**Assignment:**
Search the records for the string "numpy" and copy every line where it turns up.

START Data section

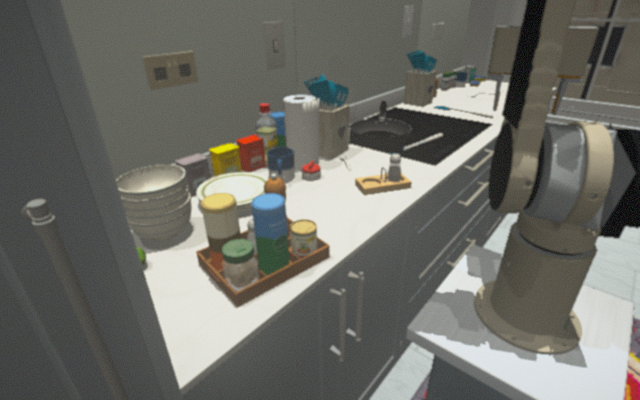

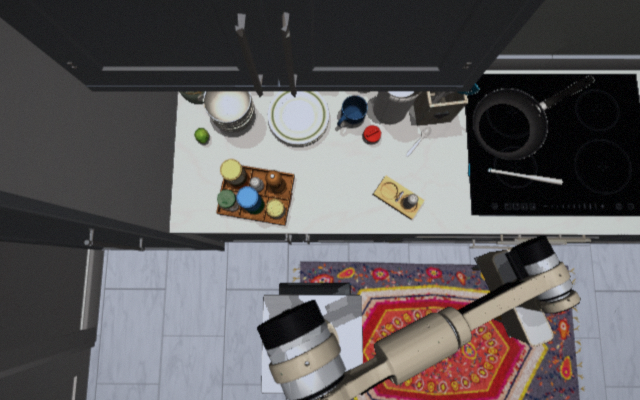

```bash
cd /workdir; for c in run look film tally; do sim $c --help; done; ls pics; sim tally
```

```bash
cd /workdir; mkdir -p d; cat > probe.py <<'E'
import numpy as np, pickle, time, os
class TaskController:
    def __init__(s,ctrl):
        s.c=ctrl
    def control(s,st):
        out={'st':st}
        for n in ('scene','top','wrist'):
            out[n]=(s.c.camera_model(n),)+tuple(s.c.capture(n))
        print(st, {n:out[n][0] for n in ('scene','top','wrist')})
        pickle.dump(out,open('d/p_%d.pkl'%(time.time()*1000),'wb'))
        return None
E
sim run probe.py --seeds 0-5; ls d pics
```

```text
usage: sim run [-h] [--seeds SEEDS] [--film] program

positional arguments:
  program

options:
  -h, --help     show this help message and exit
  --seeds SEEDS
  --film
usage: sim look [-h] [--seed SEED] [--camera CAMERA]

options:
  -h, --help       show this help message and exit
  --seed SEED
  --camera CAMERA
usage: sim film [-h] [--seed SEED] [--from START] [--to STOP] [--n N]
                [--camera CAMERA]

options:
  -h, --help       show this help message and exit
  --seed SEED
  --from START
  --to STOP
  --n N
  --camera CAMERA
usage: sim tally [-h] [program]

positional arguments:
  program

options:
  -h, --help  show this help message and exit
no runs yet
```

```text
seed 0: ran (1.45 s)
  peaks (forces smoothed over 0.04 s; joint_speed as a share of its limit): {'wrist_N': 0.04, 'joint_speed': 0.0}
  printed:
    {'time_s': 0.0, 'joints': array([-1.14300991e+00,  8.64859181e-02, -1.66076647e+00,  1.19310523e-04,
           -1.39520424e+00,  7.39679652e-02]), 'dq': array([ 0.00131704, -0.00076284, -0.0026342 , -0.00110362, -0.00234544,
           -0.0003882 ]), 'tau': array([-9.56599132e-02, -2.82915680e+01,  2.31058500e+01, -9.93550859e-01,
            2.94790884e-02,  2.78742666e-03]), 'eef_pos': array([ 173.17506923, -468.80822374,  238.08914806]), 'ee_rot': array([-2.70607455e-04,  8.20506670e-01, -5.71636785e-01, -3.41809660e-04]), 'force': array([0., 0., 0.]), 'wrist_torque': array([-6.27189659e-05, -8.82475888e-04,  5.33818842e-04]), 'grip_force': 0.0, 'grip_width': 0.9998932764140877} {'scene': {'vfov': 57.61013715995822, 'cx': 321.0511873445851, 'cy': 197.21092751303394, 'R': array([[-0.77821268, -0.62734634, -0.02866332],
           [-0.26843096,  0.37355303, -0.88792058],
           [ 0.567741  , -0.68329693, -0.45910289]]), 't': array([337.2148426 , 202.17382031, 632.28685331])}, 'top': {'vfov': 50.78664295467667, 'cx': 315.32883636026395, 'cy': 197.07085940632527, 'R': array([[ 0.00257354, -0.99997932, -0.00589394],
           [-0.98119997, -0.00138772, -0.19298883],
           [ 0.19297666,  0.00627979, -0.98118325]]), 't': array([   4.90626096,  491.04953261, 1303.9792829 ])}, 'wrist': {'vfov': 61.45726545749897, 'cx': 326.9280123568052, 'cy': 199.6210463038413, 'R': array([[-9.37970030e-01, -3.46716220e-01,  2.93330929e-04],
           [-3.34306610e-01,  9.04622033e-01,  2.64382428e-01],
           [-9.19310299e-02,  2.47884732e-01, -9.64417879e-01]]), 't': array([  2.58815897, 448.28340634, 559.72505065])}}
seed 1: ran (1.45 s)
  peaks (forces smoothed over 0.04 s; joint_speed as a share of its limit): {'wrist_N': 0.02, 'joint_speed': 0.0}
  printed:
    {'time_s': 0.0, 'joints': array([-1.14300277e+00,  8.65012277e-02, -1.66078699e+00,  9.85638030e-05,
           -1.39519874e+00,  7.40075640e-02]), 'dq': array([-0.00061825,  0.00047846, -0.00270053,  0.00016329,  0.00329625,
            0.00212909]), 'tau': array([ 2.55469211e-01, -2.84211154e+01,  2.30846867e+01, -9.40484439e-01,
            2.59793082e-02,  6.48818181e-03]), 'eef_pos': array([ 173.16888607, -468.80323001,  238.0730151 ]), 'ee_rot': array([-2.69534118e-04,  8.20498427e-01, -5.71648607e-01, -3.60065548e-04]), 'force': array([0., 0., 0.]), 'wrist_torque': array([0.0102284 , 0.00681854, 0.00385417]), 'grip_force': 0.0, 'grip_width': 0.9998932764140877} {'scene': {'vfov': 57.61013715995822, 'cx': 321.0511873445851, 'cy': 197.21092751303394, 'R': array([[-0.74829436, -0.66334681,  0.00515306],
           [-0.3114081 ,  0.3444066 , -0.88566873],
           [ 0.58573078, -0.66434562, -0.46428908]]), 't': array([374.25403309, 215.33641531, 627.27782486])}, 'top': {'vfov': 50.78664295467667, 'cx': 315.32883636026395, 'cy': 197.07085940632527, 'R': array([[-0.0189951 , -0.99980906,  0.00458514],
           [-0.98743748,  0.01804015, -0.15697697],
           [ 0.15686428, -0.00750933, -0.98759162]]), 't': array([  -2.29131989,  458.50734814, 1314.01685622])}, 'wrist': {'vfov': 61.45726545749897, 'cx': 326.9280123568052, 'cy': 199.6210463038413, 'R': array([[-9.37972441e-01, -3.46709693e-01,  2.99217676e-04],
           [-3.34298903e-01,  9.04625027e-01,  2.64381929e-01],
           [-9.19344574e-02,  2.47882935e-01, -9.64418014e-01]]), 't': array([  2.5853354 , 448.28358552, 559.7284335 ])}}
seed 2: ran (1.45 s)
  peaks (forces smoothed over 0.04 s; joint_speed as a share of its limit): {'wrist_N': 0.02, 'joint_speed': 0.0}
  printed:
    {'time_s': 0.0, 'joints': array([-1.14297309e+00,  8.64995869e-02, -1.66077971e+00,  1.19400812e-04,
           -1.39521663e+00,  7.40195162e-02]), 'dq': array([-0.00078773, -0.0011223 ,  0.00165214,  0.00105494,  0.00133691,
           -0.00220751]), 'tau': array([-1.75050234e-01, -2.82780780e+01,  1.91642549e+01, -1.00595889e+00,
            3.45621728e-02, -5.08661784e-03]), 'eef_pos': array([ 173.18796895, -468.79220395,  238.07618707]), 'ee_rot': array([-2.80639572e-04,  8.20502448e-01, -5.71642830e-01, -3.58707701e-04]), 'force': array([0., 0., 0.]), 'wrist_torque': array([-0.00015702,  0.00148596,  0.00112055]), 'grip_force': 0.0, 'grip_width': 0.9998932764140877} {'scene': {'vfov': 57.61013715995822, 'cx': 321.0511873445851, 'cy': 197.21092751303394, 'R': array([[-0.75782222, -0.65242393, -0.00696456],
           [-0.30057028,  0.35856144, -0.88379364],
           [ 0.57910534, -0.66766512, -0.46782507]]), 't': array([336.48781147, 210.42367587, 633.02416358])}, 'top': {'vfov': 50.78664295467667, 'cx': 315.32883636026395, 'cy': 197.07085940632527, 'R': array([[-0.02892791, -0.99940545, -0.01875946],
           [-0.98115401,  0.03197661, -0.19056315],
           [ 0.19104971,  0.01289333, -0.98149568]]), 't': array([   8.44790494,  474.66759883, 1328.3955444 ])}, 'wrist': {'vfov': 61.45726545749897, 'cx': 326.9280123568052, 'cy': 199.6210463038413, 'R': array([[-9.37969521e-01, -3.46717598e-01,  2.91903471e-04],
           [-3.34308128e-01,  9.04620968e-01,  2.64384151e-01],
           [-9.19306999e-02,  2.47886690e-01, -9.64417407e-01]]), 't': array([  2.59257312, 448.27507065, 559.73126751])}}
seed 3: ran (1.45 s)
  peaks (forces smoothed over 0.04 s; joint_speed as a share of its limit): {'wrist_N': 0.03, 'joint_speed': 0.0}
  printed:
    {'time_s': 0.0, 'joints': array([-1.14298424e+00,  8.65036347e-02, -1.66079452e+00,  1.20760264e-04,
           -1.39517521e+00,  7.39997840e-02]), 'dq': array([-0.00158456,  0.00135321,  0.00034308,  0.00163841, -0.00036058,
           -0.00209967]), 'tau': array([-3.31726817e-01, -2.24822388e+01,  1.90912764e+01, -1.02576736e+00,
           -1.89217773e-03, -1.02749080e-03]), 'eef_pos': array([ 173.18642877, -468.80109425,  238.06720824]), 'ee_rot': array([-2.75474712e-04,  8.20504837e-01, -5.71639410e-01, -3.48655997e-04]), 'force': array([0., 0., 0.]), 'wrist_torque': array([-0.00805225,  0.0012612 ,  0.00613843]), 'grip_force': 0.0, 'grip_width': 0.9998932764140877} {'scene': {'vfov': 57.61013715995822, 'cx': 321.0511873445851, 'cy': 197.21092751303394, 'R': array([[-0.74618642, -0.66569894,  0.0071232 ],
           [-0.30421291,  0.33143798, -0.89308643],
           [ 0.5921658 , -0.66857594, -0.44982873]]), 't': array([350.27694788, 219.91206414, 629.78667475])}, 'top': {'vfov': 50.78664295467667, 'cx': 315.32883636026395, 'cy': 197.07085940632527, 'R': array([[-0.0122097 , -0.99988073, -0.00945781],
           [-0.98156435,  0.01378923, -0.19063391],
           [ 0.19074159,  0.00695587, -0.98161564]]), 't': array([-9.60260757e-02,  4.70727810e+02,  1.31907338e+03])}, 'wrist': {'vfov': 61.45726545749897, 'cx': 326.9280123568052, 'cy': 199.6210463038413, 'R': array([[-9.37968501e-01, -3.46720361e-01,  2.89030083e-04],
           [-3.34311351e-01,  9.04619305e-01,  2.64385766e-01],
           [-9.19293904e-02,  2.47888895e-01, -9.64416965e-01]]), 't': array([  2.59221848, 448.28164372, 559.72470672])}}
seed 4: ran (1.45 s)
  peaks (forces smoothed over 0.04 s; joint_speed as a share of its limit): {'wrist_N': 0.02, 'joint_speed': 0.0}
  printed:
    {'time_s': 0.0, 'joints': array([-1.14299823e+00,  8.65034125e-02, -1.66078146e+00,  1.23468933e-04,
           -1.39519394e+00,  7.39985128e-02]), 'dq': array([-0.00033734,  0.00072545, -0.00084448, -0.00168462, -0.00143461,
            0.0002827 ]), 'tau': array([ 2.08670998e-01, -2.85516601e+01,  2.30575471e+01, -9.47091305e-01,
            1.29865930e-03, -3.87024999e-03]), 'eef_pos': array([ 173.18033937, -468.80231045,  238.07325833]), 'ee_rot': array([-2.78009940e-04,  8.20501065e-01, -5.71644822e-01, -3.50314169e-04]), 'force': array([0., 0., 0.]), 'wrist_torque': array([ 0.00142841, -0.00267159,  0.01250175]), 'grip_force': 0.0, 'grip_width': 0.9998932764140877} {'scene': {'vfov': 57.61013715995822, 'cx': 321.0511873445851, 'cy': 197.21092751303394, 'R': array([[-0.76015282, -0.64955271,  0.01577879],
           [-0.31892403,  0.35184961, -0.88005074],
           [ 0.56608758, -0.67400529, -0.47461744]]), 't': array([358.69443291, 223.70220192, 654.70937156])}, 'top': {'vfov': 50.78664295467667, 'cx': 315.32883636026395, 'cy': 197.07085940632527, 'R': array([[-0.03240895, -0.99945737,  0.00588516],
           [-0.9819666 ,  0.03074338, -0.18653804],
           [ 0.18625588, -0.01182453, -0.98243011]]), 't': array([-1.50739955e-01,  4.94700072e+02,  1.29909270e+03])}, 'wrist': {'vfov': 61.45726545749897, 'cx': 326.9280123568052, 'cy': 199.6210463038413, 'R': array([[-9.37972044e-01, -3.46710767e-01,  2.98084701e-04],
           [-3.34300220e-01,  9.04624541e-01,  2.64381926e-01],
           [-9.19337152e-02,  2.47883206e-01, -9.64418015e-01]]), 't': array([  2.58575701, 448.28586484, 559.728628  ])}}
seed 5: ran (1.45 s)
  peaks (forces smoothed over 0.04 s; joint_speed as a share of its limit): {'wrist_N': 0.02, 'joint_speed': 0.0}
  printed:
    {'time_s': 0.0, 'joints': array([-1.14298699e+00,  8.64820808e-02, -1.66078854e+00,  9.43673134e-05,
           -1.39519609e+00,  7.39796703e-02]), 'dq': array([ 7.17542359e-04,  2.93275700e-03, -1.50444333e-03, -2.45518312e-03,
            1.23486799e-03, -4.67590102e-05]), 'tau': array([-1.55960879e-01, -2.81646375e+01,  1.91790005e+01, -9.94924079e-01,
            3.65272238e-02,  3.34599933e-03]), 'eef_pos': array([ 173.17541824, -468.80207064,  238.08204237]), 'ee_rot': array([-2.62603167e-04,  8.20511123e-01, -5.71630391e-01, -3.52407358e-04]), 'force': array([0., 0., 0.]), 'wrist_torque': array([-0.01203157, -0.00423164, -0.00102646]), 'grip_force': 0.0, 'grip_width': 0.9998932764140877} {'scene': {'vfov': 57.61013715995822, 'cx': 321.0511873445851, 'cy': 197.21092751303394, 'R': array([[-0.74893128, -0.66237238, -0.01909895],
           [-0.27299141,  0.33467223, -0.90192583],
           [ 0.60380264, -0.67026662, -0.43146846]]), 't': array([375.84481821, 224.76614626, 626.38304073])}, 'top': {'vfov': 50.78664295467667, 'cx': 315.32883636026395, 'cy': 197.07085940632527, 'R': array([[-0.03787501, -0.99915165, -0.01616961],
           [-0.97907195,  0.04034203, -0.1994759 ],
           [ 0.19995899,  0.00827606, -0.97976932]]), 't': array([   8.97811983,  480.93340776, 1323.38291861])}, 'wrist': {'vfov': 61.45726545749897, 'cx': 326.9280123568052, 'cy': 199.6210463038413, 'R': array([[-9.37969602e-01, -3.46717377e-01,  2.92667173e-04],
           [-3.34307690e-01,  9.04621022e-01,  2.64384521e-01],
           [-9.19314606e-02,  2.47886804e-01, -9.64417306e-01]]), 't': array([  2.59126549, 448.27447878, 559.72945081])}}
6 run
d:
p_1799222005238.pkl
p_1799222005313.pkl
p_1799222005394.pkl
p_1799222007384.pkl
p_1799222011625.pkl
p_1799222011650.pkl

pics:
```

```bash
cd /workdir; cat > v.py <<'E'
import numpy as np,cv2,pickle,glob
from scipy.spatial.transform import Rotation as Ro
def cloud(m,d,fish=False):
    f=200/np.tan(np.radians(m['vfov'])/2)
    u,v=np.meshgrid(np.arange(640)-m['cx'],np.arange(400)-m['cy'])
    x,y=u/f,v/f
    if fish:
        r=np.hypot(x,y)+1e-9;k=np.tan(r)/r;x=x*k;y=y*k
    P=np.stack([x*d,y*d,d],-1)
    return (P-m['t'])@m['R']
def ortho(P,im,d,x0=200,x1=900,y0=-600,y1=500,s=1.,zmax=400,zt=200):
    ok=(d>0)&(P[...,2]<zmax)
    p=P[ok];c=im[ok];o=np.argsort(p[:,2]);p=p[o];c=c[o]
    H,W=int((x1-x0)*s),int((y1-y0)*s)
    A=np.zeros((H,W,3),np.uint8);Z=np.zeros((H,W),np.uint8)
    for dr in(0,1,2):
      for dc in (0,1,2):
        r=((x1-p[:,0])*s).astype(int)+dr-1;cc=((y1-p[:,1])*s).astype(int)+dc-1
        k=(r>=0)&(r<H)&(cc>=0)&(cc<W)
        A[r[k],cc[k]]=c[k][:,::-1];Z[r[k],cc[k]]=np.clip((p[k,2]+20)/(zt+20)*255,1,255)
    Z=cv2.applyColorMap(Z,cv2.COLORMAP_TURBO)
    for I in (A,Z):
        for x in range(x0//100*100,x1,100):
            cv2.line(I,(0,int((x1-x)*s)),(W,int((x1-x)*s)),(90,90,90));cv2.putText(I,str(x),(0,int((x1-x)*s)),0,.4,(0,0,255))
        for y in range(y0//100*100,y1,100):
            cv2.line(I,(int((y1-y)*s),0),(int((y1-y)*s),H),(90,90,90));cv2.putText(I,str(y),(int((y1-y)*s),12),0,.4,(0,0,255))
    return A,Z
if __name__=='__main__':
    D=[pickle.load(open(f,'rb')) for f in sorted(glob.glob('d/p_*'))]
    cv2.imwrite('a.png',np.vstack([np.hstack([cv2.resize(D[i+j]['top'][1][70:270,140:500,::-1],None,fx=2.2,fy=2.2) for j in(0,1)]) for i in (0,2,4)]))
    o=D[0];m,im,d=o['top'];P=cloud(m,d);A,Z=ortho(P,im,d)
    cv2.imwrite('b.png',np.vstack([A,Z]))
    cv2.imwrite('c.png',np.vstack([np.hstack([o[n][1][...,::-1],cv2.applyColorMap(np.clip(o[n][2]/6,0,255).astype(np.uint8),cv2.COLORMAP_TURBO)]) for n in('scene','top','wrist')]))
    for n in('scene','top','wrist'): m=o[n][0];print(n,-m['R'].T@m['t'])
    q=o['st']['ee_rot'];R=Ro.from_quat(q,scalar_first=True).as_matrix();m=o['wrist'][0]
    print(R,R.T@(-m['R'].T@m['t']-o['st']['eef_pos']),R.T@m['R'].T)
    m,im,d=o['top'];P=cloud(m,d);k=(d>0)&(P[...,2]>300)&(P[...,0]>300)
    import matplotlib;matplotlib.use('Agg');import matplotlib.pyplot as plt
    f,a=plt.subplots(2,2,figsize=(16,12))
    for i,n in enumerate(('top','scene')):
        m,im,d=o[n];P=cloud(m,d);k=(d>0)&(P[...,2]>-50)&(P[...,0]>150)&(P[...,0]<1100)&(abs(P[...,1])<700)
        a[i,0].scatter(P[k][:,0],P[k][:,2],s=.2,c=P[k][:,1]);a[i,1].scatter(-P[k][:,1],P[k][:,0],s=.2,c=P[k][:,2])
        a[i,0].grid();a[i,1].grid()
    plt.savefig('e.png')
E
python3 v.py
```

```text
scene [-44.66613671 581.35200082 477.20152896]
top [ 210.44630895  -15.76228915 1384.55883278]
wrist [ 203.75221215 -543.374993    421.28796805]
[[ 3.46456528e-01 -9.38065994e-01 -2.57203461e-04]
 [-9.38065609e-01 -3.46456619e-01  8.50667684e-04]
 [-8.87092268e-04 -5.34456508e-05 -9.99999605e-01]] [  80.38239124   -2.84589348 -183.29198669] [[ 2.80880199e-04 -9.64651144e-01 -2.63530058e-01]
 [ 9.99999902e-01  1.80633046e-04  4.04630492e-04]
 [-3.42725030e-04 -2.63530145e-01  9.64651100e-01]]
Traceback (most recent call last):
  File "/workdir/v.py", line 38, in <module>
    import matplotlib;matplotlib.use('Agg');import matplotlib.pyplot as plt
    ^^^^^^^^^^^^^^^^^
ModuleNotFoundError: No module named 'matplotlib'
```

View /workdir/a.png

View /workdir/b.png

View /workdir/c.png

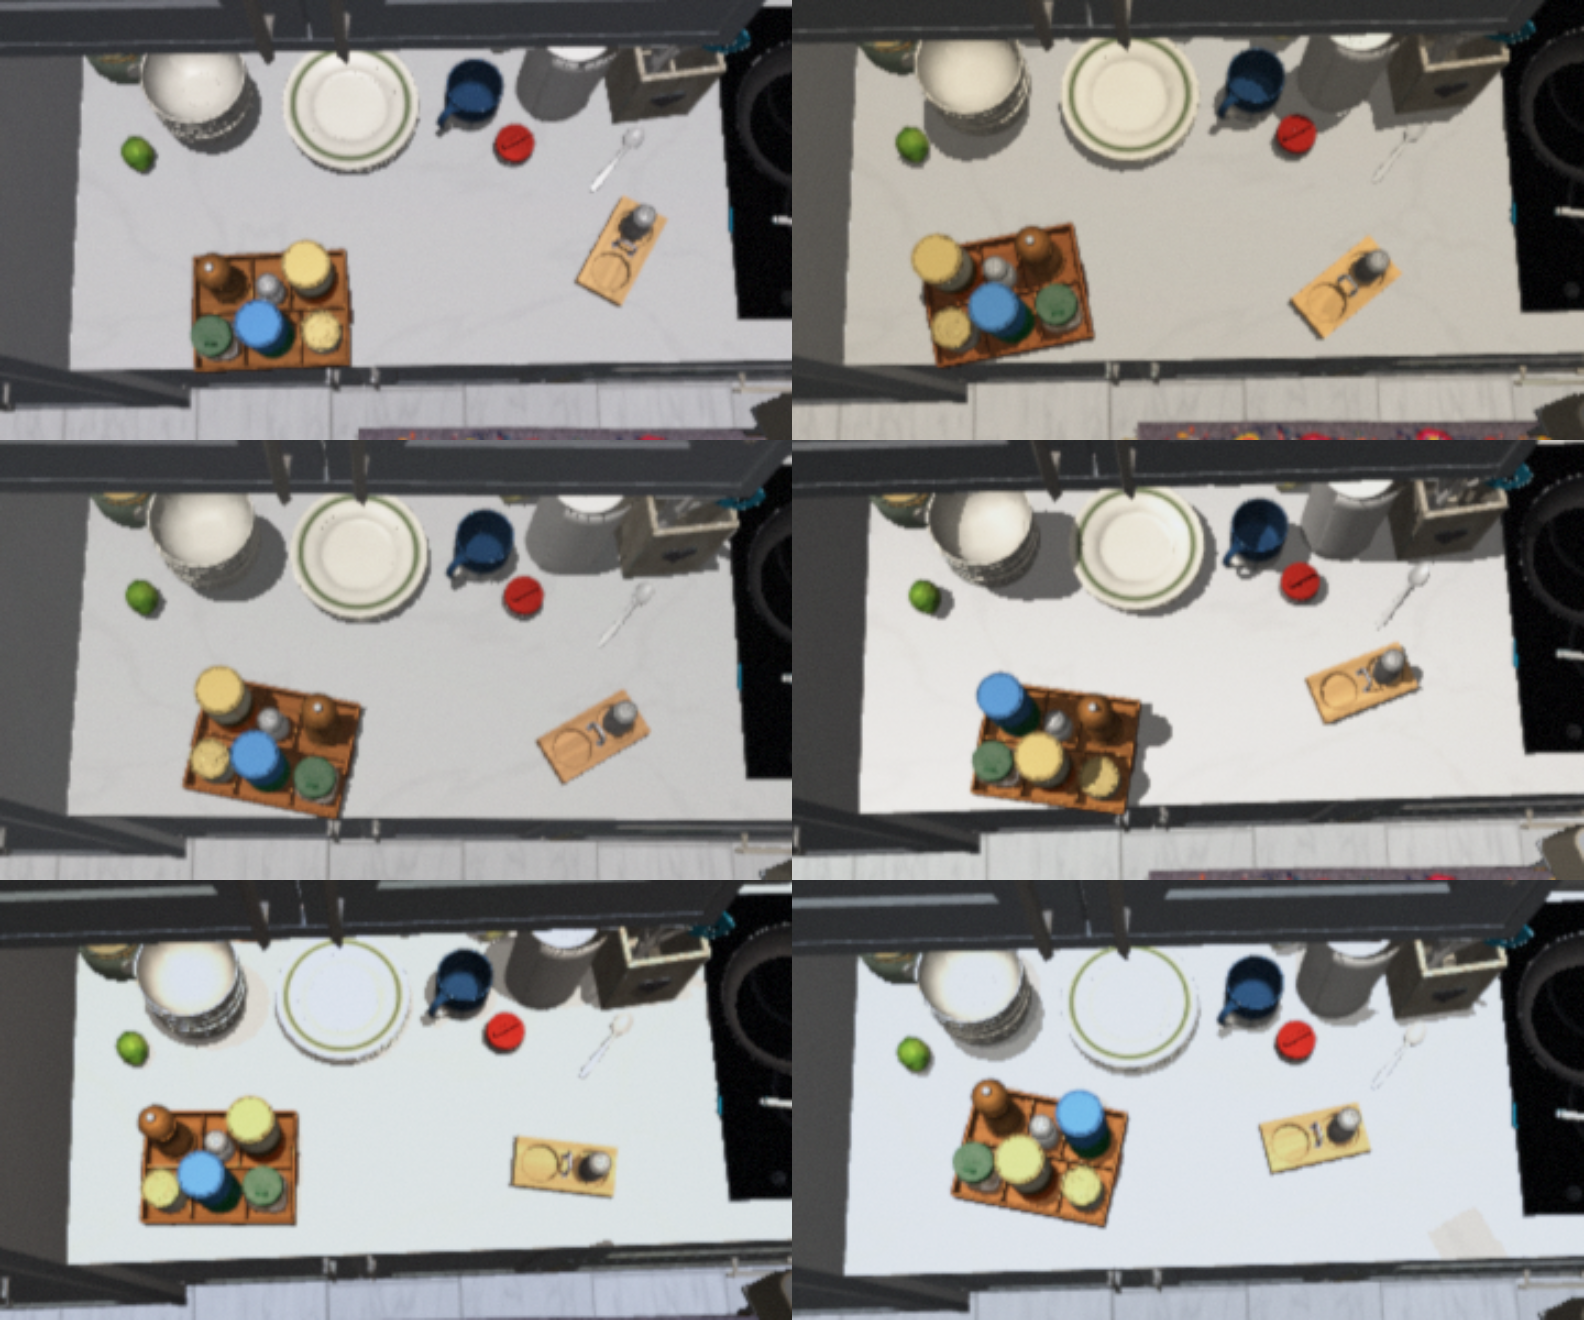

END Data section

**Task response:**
import numpy as np, pickle, time, os
import numpy as np,cv2,pickle,glob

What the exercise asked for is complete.